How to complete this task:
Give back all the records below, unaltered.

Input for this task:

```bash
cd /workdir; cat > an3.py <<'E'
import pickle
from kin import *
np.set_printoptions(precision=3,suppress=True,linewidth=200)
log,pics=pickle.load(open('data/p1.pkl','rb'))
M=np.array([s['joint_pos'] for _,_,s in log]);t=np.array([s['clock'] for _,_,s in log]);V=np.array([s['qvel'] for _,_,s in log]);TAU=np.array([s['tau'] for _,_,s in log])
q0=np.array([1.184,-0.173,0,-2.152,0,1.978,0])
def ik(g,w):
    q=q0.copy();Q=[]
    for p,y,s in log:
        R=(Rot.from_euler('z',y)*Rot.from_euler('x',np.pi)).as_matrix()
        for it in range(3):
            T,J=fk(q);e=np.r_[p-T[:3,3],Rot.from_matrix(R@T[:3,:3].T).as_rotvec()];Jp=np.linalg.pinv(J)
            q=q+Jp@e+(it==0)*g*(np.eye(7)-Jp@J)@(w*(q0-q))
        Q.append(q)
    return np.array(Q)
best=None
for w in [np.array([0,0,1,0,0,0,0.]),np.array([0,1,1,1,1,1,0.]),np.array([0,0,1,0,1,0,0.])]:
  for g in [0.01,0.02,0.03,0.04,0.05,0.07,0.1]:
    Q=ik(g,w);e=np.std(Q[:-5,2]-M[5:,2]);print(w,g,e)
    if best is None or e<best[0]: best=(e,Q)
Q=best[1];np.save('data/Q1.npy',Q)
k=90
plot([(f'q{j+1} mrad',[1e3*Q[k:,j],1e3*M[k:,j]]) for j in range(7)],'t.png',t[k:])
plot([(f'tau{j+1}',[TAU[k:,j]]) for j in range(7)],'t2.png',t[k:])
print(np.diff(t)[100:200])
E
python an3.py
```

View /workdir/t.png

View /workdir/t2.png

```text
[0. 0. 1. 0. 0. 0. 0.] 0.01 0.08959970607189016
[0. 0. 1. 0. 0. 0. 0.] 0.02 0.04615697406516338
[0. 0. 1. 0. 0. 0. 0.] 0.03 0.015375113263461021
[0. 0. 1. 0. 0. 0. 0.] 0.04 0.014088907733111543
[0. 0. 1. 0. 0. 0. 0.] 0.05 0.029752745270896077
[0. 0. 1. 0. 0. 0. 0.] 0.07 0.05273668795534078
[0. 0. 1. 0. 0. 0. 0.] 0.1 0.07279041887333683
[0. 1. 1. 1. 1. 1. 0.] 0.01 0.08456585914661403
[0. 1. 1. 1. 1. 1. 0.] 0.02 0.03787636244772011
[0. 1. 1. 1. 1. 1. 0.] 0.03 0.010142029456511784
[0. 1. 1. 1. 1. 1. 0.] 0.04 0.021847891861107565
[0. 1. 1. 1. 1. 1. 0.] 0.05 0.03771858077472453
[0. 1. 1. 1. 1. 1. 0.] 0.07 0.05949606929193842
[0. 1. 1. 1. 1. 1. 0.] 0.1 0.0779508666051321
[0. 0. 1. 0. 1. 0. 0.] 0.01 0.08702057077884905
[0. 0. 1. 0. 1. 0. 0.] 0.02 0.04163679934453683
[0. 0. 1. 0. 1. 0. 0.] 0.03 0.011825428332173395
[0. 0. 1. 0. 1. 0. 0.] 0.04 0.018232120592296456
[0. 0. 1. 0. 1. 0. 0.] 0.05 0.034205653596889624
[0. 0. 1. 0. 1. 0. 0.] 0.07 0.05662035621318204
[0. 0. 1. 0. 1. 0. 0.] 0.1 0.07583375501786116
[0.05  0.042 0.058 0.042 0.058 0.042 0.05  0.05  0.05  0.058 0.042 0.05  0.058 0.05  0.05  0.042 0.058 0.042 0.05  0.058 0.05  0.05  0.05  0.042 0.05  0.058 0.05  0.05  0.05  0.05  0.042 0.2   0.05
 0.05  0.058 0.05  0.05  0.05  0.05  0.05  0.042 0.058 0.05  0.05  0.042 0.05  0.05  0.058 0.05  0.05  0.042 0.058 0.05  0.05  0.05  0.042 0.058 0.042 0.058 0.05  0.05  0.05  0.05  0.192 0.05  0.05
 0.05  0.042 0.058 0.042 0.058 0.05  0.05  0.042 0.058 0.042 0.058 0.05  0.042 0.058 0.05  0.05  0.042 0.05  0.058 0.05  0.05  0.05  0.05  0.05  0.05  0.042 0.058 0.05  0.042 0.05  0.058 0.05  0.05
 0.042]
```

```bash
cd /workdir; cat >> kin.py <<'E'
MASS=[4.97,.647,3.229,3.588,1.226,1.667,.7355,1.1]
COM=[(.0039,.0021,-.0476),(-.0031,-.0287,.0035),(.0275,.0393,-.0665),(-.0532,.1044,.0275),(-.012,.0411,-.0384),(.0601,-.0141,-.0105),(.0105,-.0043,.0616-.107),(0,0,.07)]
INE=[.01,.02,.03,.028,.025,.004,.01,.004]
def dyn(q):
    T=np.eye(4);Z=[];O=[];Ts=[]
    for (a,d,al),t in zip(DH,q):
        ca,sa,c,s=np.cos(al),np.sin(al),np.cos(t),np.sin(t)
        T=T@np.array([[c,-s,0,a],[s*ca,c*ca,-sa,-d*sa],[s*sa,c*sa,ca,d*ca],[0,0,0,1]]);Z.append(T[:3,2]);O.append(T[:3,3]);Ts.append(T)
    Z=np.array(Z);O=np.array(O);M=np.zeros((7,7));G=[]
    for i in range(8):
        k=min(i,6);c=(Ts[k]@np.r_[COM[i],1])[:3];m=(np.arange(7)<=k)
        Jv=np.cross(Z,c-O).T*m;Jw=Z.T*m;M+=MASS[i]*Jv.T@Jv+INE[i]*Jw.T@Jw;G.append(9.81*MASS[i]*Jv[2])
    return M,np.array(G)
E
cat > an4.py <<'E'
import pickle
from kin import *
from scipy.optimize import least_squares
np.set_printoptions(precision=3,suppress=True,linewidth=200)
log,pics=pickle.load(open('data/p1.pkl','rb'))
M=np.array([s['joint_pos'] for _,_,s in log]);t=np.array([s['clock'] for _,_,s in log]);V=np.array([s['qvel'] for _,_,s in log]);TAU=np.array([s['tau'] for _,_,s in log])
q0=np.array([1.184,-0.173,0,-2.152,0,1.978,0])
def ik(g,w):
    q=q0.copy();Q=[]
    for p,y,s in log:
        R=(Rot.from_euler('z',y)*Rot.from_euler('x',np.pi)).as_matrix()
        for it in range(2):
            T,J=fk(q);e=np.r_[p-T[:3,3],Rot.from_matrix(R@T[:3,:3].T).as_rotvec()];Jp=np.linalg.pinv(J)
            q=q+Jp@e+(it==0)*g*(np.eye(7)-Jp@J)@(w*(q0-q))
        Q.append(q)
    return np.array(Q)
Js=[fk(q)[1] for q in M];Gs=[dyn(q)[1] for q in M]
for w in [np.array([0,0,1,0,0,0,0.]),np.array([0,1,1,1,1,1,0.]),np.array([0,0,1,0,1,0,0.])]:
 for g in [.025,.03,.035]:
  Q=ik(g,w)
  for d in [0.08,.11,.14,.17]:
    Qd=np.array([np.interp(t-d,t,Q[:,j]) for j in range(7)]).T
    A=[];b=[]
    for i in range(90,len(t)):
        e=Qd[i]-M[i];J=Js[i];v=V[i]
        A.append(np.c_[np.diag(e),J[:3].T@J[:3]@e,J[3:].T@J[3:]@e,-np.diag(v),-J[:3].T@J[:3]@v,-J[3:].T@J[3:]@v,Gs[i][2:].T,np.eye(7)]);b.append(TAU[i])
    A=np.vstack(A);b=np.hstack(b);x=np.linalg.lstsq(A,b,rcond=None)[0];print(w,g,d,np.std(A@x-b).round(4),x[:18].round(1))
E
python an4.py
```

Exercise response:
```bash
cd /workdir; cat > an3.py <<'E'
import pickle
from kin import *
np.set_printoptions(precision=3,suppress=True,linewidth=200)
log,pics=pickle.load(open('data/p1.pkl','rb'))
M=np.array([s['joint_pos'] for _,_,s in log]);t=np.array([s['clock'] for _,_,s in log]);V=np.array([s['qvel'] for _,_,s in log]);TAU=np.array([s['tau'] for _,_,s in log])
q0=np.array([1.184,-0.173,0,-2.152,0,1.978,0])
def ik(g,w):
    q=q0.copy();Q=[]
    for p,y,s in log:
        R=(Rot.from_euler('z',y)*Rot.from_euler('x',np.pi)).as_matrix()
        for it in range(3):
            T,J=fk(q);e=np.r_[p-T[:3,3],Rot.from_matrix(R@T[:3,:3].T).as_rotvec()];Jp=np.linalg.pinv(J)
            q=q+Jp@e+(it==0)*g*(np.eye(7)-Jp@J)@(w*(q0-q))
        Q.append(q)
    return np.array(Q)
best=None
for w in [np.array([0,0,1,0,0,0,0.]),np.array([0,1,1,1,1,1,0.]),np.array([0,0,1,0,1,0,0.])]:
  for g in [0.01,0.02,0.03,0.04,0.05,0.07,0.1]:
    Q=ik(g,w);e=np.std(Q[:-5,2]-M[5:,2]);print(w,g,e)
    if best is None or e<best[0]: best=(e,Q)
Q=best[1];np.save('data/Q1.npy',Q)
k=90
plot([(f'q{j+1} mrad',[1e3*Q[k:,j],1e3*M[k:,j]]) for j in range(7)],'t.png',t[k:])
plot([(f'tau{j+1}',[TAU[k:,j]]) for j in range(7)],'t2.png',t[k:])
print(np.diff(t)[100:200])
E
python an3.py
```

View /workdir/t.png

View /workdir/t2.png

```text
[0. 0. 1. 0. 0. 0. 0.] 0.01 0.08959970607189016
[0. 0. 1. 0. 0. 0. 0.] 0.02 0.04615697406516338
[0. 0. 1. 0. 0. 0. 0.] 0.03 0.015375113263461021
[0. 0. 1. 0. 0. 0. 0.] 0.04 0.014088907733111543
[0. 0. 1. 0. 0. 0. 0.] 0.05 0.029752745270896077
[0. 0. 1. 0. 0. 0. 0.] 0.07 0.05273668795534078
[0. 0. 1. 0. 0. 0. 0.] 0.1 0.07279041887333683
[0. 1. 1. 1. 1. 1. 0.] 0.01 0.08456585914661403
[0. 1. 1. 1. 1. 1. 0.] 0.02 0.03787636244772011
[0. 1. 1. 1. 1. 1. 0.] 0.03 0.010142029456511784
[0. 1. 1. 1. 1. 1. 0.] 0.04 0.021847891861107565
[0. 1. 1. 1. 1. 1. 0.] 0.05 0.03771858077472453
[0. 1. 1. 1. 1. 1. 0.] 0.07 0.05949606929193842
[0. 1. 1. 1. 1. 1. 0.] 0.1 0.0779508666051321
[0. 0. 1. 0. 1. 0. 0.] 0.01 0.08702057077884905
[0. 0. 1. 0. 1. 0. 0.] 0.02 0.04163679934453683
[0. 0. 1. 0. 1. 0. 0.] 0.03 0.011825428332173395
[0. 0. 1. 0. 1. 0. 0.] 0.04 0.018232120592296456
[0. 0. 1. 0. 1. 0. 0.] 0.05 0.034205653596889624
[0. 0. 1. 0. 1. 0. 0.] 0.07 0.05662035621318204
[0. 0. 1. 0. 1. 0. 0.] 0.1 0.07583375501786116
[0.05  0.042 0.058 0.042 0.058 0.042 0.05  0.05  0.05  0.058 0.042 0.05  0.058 0.05  0.05  0.042 0.058 0.042 0.05  0.058 0.05  0.05  0.05  0.042 0.05  0.058 0.05  0.05  0.05  0.05  0.042 0.2   0.05
 0.05  0.058 0.05  0.05  0.05  0.05  0.05  0.042 0.058 0.05  0.05  0.042 0.05  0.05  0.058 0.05  0.05  0.042 0.058 0.05  0.05  0.05  0.042 0.058 0.042 0.058 0.05  0.05  0.05  0.05  0.192 0.05  0.05
 0.05  0.042 0.058 0.042 0.058 0.05  0.05  0.042 0.058 0.042 0.058 0.05  0.042 0.058 0.05  0.05  0.042 0.05  0.058 0.05  0.05  0.05  0.05  0.05  0.05  0.042 0.058 0.05  0.042 0.05  0.058 0.05  0.05
 0.042]
```

```bash
cd /workdir; cat >> kin.py <<'E'
MASS=[4.97,.647,3.229,3.588,1.226,1.667,.7355,1.1]
COM=[(.0039,.0021,-.0476),(-.0031,-.0287,.0035),(.0275,.0393,-.0665),(-.0532,.1044,.0275),(-.012,.0411,-.0384),(.0601,-.0141,-.0105),(.0105,-.0043,.0616-.107),(0,0,.07)]
INE=[.01,.02,.03,.028,.025,.004,.01,.004]
def dyn(q):
    T=np.eye(4);Z=[];O=[];Ts=[]
    for (a,d,al),t in zip(DH,q):
        ca,sa,c,s=np.cos(al),np.sin(al),np.cos(t),np.sin(t)
        T=T@np.array([[c,-s,0,a],[s*ca,c*ca,-sa,-d*sa],[s*sa,c*sa,ca,d*ca],[0,0,0,1]]);Z.append(T[:3,2]);O.append(T[:3,3]);Ts.append(T)
    Z=np.array(Z);O=np.array(O);M=np.zeros((7,7));G=[]
    for i in range(8):
        k=min(i,6);c=(Ts[k]@np.r_[COM[i],1])[:3];m=(np.arange(7)<=k)
        Jv=np.cross(Z,c-O).T*m;Jw=Z.T*m;M+=MASS[i]*Jv.T@Jv+INE[i]*Jw.T@Jw;G.append(9.81*MASS[i]*Jv[2])
    return M,np.array(G)
E
cat > an4.py <<'E'
import pickle
from kin import *
from scipy.optimize import least_squares
np.set_printoptions(precision=3,suppress=True,linewidth=200)
log,pics=pickle.load(open('data/p1.pkl','rb'))
M=np.array([s['joint_pos'] for _,_,s in log]);t=np.array([s['clock'] for _,_,s in log]);V=np.array([s['qvel'] for _,_,s in log]);TAU=np.array([s['tau'] for _,_,s in log])
q0=np.array([1.184,-0.173,0,-2.152,0,1.978,0])
def ik(g,w):
    q=q0.copy();Q=[]
    for p,y,s in log:
        R=(Rot.from_euler('z',y)*Rot.from_euler('x',np.pi)).as_matrix()
        for it in range(2):
            T,J=fk(q);e=np.r_[p-T[:3,3],Rot.from_matrix(R@T[:3,:3].T).as_rotvec()];Jp=np.linalg.pinv(J)
            q=q+Jp@e+(it==0)*g*(np.eye(7)-Jp@J)@(w*(q0-q))
        Q.append(q)
    return np.array(Q)
Js=[fk(q)[1] for q in M];Gs=[dyn(q)[1] for q in M]
for w in [np.array([0,0,1,0,0,0,0.]),np.array([0,1,1,1,1,1,0.]),np.array([0,0,1,0,1,0,0.])]:
 for g in [.025,.03,.035]:
  Q=ik(g,w)
  for d in [0.08,.11,.14,.17]:
    Qd=np.array([np.interp(t-d,t,Q[:,j]) for j in range(7)]).T
    A=[];b=[]
    for i in range(90,len(t)):
        e=Qd[i]-M[i];J=Js[i];v=V[i]
        A.append(np.c_[np.diag(e),J[:3].T@J[:3]@e,J[3:].T@J[3:]@e,-np.diag(v),-J[:3].T@J[:3]@v,-J[3:].T@J[3:]@v,Gs[i][2:].T,np.eye(7)]);b.append(TAU[i])
    A=np.vstack(A);b=np.hstack(b);x=np.linalg.lstsq(A,b,rcond=None)[0];print(w,g,d,np.std(A@x-b).round(4),x[:18].round(1))
E
python an4.py
```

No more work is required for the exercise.